Luminescent materials, also known as phosphors, have very interesting properties for a variety of applications. Traditional application domains are LED-based lighting and imaging, where the phosphors convert blue light into green, yellow or red light in order to achieve a white emission spectrum from one (blue) pumping LED. To date, many questions remain on the precise physical processes responsible for their particular luminescent behavior, and a combination of theory and experiment is often needed to gain a deeper understanding. Figure 1a shows the structure of the alkaline earth sulfides, which become luminescent when doped with lanthanide ions such as europium or cerium. The corresponding energy diagram for the Eu²⁺ dopant (Figure 1b) indicates the involved transitions, which can be examined via theory. An example of an experimental photoluminescence emission spectrum is shown in Figure 1c. Figure 1 contains the various aspects of solid-state phosphors that can be investigated to unravel the luminescent behavior of the material. From the emission spectra, it is clear that a different mechanism is playing a role for CaS:Eu and SrS:Eu on the one hand and for BaS:Eu²⁺ on the other hand. In the former case, the luminescence is governed by 4f⁷-4f⁶5d¹ transitions in the Eu²⁺ ion. In the latter case, which is often called anomalous emission, the exact mechanism is still under debate. Possible explanations are the involvement of impurity trapped excitons, the 4f⁶6s¹ manifold of Eu²⁺ or states related to the conduction band. The case of MgS:Eu²⁺ is not depicted in the figure, but is also of interest because mechanical stress is thought to alter its luminescence properties.
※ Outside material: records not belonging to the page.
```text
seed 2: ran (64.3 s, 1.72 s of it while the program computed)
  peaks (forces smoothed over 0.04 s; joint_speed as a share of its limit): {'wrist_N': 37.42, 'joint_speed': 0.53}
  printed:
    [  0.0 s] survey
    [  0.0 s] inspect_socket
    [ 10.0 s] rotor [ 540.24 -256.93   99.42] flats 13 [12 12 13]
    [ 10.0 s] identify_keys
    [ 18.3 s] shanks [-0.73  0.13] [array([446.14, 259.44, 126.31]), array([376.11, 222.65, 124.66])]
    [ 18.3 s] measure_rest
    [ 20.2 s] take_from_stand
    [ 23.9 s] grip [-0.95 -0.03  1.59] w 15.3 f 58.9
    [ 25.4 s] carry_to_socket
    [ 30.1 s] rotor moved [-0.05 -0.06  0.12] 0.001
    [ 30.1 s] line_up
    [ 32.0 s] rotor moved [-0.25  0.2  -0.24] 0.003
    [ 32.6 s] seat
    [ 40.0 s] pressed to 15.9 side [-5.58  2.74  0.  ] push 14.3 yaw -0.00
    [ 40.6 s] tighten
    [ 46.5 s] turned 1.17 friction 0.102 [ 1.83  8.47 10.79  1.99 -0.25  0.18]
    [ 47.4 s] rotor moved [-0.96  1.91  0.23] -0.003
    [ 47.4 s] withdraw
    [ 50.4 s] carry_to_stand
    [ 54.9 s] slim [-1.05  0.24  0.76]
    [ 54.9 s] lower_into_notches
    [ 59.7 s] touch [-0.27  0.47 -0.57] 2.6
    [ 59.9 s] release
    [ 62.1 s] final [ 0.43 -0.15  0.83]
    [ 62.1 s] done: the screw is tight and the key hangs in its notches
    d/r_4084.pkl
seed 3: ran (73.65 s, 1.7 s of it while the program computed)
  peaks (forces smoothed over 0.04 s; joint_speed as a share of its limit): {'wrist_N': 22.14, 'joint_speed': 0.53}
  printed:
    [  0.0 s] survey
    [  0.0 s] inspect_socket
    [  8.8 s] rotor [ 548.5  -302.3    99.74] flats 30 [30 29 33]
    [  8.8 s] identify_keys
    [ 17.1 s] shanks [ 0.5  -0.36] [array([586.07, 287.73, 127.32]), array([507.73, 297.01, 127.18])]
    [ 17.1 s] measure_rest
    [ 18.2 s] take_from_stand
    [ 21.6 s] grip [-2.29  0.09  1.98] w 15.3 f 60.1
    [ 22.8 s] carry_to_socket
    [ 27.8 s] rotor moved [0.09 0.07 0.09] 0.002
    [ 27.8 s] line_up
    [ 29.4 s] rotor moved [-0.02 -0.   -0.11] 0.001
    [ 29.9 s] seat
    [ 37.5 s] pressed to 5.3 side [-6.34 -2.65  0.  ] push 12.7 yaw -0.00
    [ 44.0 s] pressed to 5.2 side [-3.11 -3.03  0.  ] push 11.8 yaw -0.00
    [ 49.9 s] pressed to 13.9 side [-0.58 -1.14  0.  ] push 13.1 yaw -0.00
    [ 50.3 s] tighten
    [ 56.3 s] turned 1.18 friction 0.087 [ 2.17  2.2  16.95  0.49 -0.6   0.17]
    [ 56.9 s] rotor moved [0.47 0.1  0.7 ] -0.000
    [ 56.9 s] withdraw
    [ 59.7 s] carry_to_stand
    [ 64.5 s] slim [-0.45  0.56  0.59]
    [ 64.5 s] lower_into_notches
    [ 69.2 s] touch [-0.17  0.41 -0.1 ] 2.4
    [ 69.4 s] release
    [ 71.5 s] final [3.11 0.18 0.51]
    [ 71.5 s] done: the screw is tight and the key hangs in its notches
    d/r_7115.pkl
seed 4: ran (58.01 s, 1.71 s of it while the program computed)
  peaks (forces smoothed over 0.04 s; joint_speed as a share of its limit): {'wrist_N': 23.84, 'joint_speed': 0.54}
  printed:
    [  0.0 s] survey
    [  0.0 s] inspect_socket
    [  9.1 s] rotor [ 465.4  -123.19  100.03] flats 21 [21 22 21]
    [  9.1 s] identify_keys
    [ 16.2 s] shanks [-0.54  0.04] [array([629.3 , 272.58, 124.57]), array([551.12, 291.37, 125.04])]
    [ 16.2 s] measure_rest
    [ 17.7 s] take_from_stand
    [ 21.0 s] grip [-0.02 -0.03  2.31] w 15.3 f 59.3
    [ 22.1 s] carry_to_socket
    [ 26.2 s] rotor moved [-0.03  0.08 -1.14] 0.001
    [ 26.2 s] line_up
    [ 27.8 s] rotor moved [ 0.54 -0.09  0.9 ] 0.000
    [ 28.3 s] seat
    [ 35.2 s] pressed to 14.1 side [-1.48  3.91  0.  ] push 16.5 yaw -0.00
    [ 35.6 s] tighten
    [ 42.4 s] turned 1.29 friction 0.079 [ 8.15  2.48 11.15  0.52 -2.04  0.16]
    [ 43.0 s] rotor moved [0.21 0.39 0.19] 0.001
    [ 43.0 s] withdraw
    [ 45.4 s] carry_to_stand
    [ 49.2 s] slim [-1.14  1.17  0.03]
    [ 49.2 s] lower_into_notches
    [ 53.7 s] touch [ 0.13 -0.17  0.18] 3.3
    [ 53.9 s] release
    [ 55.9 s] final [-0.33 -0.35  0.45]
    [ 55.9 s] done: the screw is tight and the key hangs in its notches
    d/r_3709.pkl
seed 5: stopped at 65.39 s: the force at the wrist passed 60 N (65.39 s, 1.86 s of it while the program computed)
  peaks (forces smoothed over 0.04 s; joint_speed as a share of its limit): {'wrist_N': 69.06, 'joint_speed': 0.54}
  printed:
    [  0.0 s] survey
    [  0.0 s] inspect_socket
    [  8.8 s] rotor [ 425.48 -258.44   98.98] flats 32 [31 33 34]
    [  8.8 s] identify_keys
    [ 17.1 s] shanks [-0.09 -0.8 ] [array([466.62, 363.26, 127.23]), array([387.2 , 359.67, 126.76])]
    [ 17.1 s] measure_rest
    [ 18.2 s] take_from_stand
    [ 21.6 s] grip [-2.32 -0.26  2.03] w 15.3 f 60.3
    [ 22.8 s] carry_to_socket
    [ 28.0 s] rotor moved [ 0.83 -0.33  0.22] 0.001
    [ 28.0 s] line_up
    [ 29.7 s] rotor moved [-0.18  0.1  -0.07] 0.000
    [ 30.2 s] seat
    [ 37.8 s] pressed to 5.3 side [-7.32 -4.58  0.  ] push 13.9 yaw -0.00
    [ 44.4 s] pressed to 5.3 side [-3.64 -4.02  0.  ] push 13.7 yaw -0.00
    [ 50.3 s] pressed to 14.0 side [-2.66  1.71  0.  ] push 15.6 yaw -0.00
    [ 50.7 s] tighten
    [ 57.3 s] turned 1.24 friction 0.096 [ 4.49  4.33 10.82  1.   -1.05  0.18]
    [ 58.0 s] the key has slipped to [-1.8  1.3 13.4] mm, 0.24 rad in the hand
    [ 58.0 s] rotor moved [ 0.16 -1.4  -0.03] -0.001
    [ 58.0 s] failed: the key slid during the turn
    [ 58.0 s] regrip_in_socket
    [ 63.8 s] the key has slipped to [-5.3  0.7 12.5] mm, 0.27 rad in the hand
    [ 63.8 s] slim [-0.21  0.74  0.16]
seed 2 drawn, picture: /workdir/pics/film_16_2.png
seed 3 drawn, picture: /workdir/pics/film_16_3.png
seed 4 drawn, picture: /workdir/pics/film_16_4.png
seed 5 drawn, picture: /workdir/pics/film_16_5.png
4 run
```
Figure 1. Structure of the Eu²⁺ cluster in MS (M = Mg, Ca, Sr, Ba) (a), corresponding energy diagram (b) and photoluminescence emission spectrum (c).

In this thesis project, we will combine theory and experiment to investigate this interesting class of phosphors, based on the luminescence of broadband emitting lanthanide ions (such as Yb²⁺, Eu²⁺ or Ce³⁺, …) inside solid host crystals such as MgS, CaS, SrS and BaS.

Ab initio modeling of periodic systems has progressed enormously and can be used to rationalize and elucidate the structure-activity relationship of complex materials. In this respect, Density Functional Theory (DFT) is one of the most interesting electronic structure methods due to its excellent accuracy/computational cost ratio. It is in principle exact, although an approximated exchange-correlation functional has to be used. Modeling of luminescent solid state materials is based on accurate structure optimizations involving periodic codes. The simulations can reveal insight in the position of the lanthanide ion and stability of defects that are sometimes needed to obtain luminescence. Computation of the luminescent behavior itself requires optimization of the excited state and is no routine activity yet. Currently, there are many developments in this field and new implementations are written in existing software packages.

Optical spectroscopy allows distilling information on the electronic structure of the luminescent ion inside the host crystal directly from experiment. Furthermore, measurements of the decay dynamics of the luminescent material upon pulsed excitation yield information on the lifetime of the excited electronic state. Temperature dependent measurements allow probing the impurity levels of the dopant inside the band gap of the host crystal and can reveal energy transfer processes.

Aim The goal of this master thesis is to unravel the luminescent behavior of lanthanide-doped solid state materials using a combined theoretical-experimental approach. Theoretical data will be computed using periodic unit cells. A first step will be the geometry optimization of the parent and lanthanide-doped material. The band structure and density of states can then be examined. Optimization of the excited state is more challenging, and newly developed methods will be tested for the computation of excited-state properties. Overall, the theoretical information will be compared with experimental data obtained by temperature and time dependent optical and luminescence spectroscopy. Phosphors with different concentrations will be investigated, to determine not only the properties of single, unperturbed luminescent ions, but to evaluate also relevant energy transfer processes.

The main challenge of this master thesis is the combination of theory and experiment. This combined approach ensures that the interested student gains a profound insight in the luminescent materials and the precise physical processes responsible for it. Due to the variety of aspects available in this master topic, the focus can be shifted to particular items depending on the interest of the student.